- League: Serbian Hockey League
- Sport: Ice hockey
- Regular-season winner: KHK Crvena Zvezda
- Champions: KHK Crvena Zvezda
- Runners-up: HK Spartak Subotica

Serbian Hockey League seasons
- ← 1991-921993-94 →

= 1992–93 Serbian Hockey League season =

The Serbian Hockey League 1992-1993 season was the second season of the league. Four teams participated.
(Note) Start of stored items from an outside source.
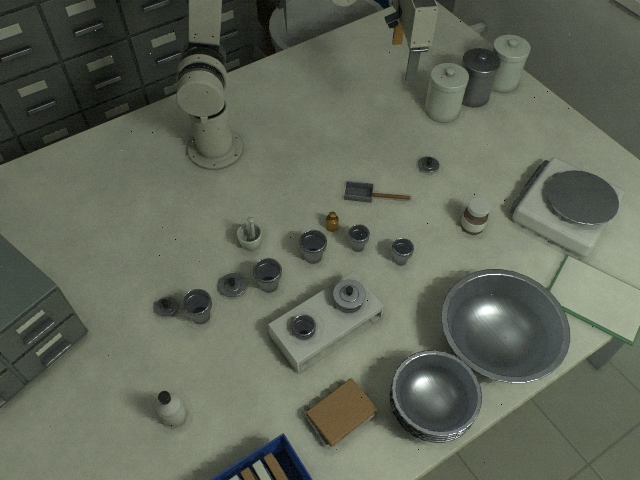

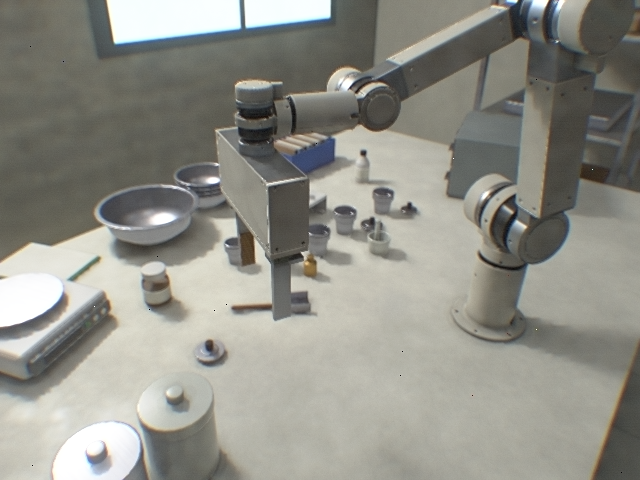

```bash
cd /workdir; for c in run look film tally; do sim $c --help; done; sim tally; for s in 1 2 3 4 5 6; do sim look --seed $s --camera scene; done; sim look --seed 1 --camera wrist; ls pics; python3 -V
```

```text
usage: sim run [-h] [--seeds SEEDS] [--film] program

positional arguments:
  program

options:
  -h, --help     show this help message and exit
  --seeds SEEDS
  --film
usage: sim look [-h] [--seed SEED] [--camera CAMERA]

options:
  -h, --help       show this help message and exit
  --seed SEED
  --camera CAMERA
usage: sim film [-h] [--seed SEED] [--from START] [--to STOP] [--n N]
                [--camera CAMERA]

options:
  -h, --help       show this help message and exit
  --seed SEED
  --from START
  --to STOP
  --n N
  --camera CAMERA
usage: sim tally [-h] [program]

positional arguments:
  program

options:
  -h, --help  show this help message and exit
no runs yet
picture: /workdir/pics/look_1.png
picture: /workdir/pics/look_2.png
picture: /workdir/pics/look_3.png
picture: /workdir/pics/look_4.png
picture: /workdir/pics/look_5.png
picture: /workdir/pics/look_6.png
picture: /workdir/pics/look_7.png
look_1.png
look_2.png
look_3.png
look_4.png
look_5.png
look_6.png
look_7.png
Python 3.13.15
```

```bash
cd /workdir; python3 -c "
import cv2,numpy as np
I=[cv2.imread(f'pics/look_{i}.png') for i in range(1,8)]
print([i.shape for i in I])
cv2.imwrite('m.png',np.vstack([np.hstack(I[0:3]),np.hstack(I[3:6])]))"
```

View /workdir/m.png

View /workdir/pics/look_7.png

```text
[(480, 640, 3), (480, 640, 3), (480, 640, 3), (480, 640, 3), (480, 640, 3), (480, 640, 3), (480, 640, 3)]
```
KHK Crvena Zvezda won their second consecutive title.

==Teams==
- HK Partizan
- KHK Crvena Zvezda
- HK Spartak Subotica
- HK Vojvodina

==Final standings==

| Rk | Team | GP | W | T | L | GF | GA | Pts |
|---|---|---|---|---|---|---|---|---|
| 1. | KHK Crvena Zvezda | 18 | 12 | 1 | 5 | 126 | 84 | 25 |
| 2. | HK Spartak | 18 | 8 | 2 | 8 | 81 | 101 | 18 |
| 3. | HK Vojvodina | 15 | 7 | 0 | 8 | 69 | 87 | 14 |
| 4. | HK Partizan | 15 | 6 | 1 | 8 | 73 | 78 | 13 |

Vojvodina and Partizan played three games fewer than Crvena Zvezda and Spartak

==Playoffs==
In the finals KHK Crvena Zvezda beat HK Spartak Subotica.